🤖 AI Summary
Quantum sensing in high-dimensional Hilbert spaces faces significant challenges in jointly optimizing quantum probes and measurement strategies, particularly in single-shot, non-asymptotic regimes where classical computation becomes intractable.
Method: We propose an adaptive Bayesian variational framework: (i) parameterized quantum circuits serve as programmable probes, integrating quantum channel evolution with classical feedback; (ii) active information gain maximization guides control policy design; and (iii) Bayesian online posterior updating enables real-time adaptation. The framework supports multi-agent collaborative estimation and fusion.

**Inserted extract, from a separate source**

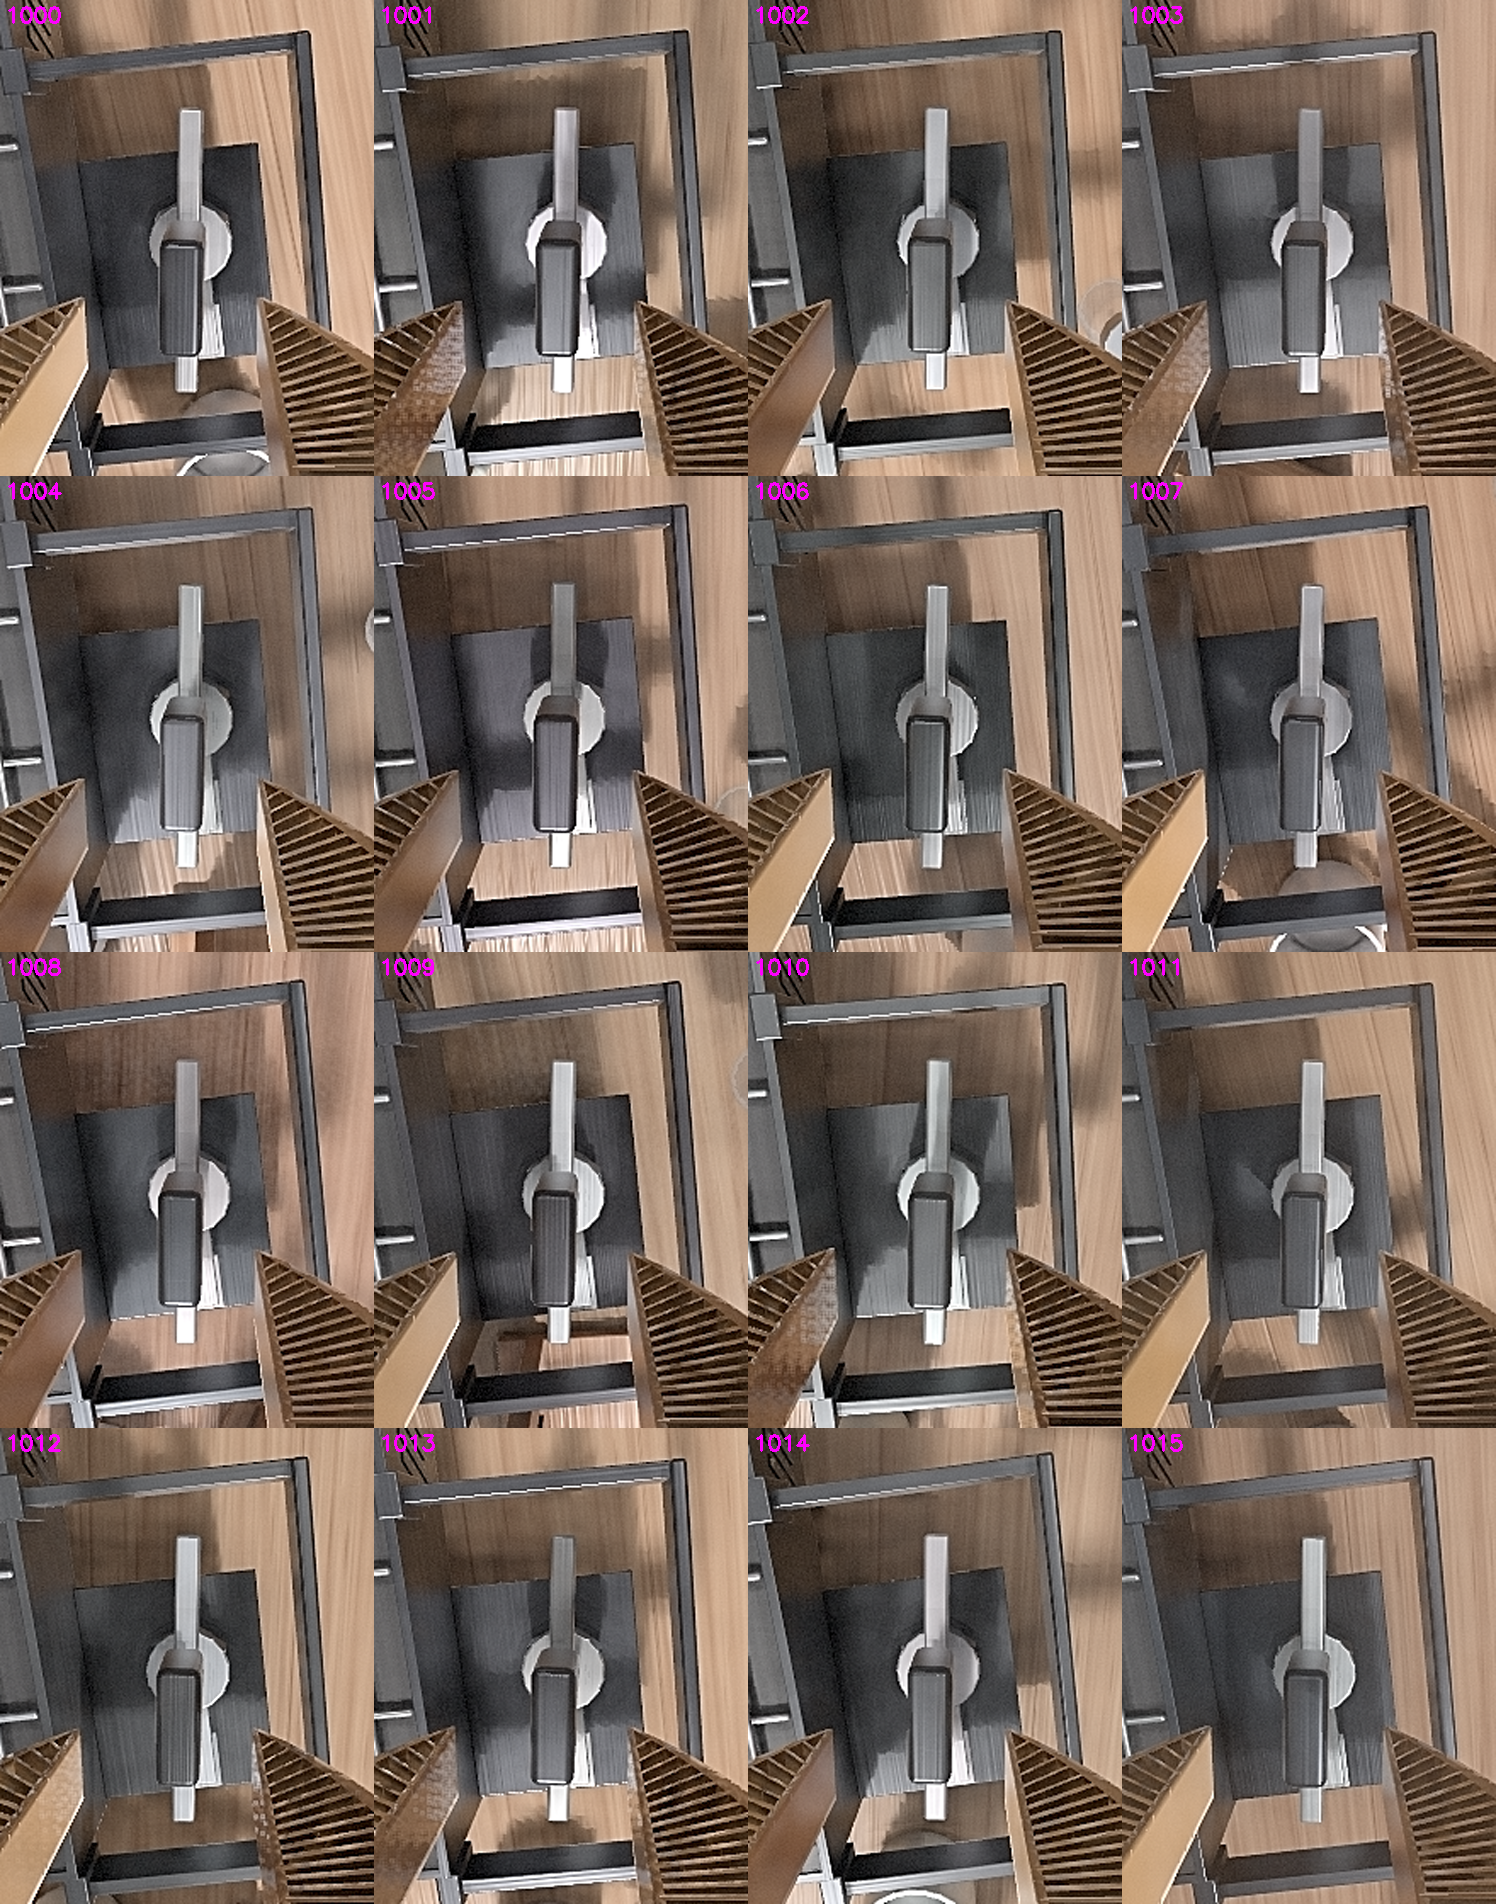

Contribution/Results: Compared to conventional frequentist offline optimization, our method achieves substantially improved parameter estimation accuracy and faster convergence in single-shot scenarios. Empirical validation confirms that multi-agent collaboration yields measurable information gain advantages, demonstrating scalability and robustness in high-dimensional quantum sensing tasks.
📝 Abstract
Quantum sensing harnesses the unique properties of quantum systems to enable precision measurements of physical quantities such as time, magnetic and electric fields, acceleration, and gravitational gradients well beyond the limits of classical sensors. However, identifying suitable sensing probes and measurement schemes can be a classically intractable task, as it requires optimizing over Hilbert spaces of high dimension. In variational quantum sensing, a probe quantum system is generated via a parameterized quantum circuit (PQC), exposed to an unknown physical parameter through a quantum channel, and measured to collect classical data. PQCs and measurements are typically optimized using offline strategies based on frequentist learning criteria. This paper introduces an adaptive protocol that uses Bayesian inference to optimize the sensing policy via the maximization of the active information gain. The proposed variational methodology is tailored for non-asymptotic regimes where a single probe can be deployed in each time step, and is extended to support the fusion of estimates from multiple quantum sensing agents.